On the April 30 call, Lilly USA executive Ilya Yuffa said roughly 20,000 patients are now on Foundayo (orforglipron) for obesity or overweight and more than 8,000 prescribers have written it. Notably, 80% of patients are new to the GLP-1 class and one-third of prescribers had not previously written an oral GLP-1, suggesting Foundayo is expanding the addressable market rather than purely cannibalizing injectables. Lilly also confirmed commercial access at two of the three largest U.S. pharmacy benefit managers effective mid-May. Active sales-force promotion only began the week of April 23, two weeks after broad supply-channel availability on April 9.
Hims & Hers shares climbed roughly 9% in early-week trading from $28.82 to $31 ahead of the company's May 11 Q1 2026 earnings, extending a five-session run that has lifted the stock about 49%. The catalysts: renewed FDA interest in peptides via the upcoming July PCAC meeting and the company's Novo Nordisk collaboration providing branded Wegovy and Ozempic access. Hims also flagged a 2026 longevity specialty launch covering peptides, coenzymes, and GLP/GIP treatments, and continues to invest in the California peptide-manufacturing facility acquired in February 2025 — which could pivot to producing reclassified Category 1 peptides if the July PCAC clears the path.
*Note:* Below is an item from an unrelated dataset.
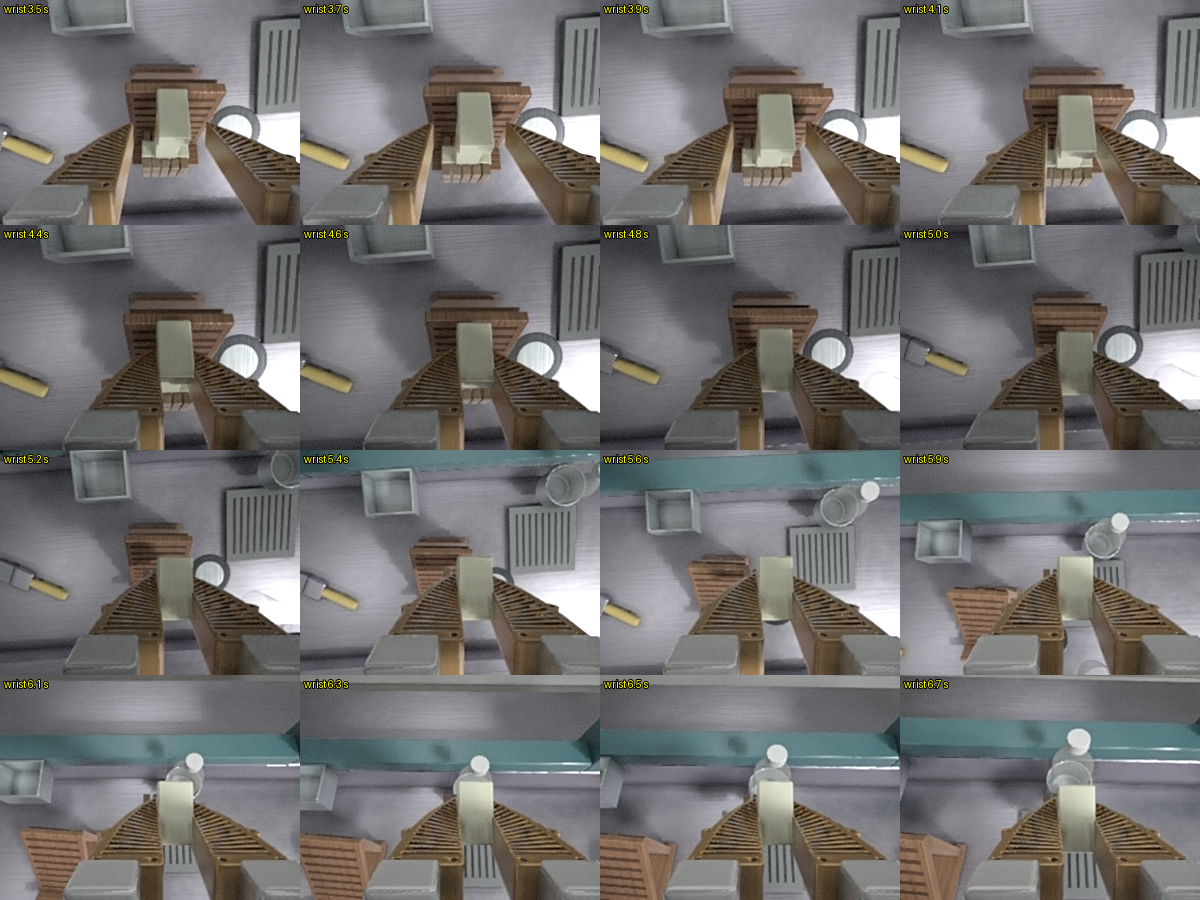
Novo Nordisk announced May 1 that Ozempic (semaglutide) tablets at 1.5 mg, 4 mg, and 9 mg will be available across 70,000+ U.S. pharmacies starting Monday, May 4, for adults with type 2 diabetes. The product is the only FDA-approved oral peptide GLP-1 medication cleared for both primary and secondary cardiovascular risk reduction in adults with T2D, manufactured end-to-end in the United States. Insured patients can access the pill for as little as $25 for up to a 3-month supply; self-pay patients face $149–$299/month depending on dose strength.